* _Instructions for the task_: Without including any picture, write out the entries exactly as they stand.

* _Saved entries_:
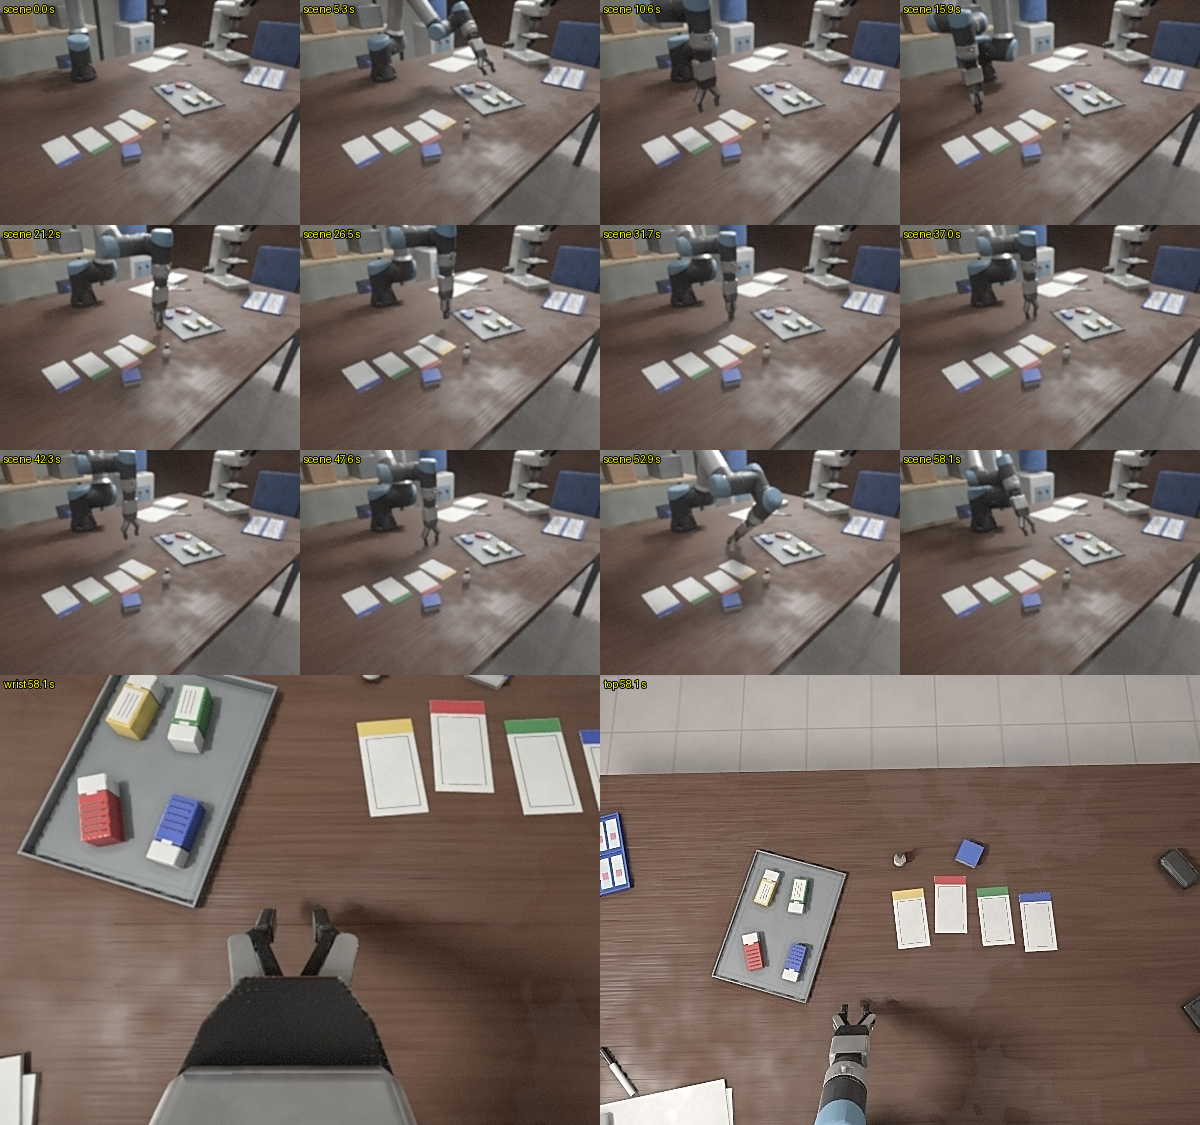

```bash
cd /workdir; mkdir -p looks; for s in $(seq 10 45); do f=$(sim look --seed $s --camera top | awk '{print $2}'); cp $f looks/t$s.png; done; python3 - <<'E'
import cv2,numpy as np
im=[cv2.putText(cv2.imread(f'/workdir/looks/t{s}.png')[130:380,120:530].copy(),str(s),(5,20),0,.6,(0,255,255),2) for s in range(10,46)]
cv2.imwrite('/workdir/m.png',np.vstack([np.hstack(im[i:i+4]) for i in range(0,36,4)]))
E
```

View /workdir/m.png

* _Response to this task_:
```bash
cd /workdir; mkdir -p looks; for s in $(seq 10 45); do f=$(sim look --seed $s --camera top | awk '{print $2}'); cp $f looks/t$s.png; done; python3 - <<'E'
import cv2,numpy as np
im=[cv2.putText(cv2.imread(f'/workdir/looks/t{s}.png')[130:380,120:530].copy(),str(s),(5,20),0,.6,(0,255,255),2) for s in range(10,46)]
cv2.imwrite('/workdir/m.png',np.vstack([np.hstack(im[i:i+4]) for i in range(0,36,4)]))
E
```

View /workdir/m.png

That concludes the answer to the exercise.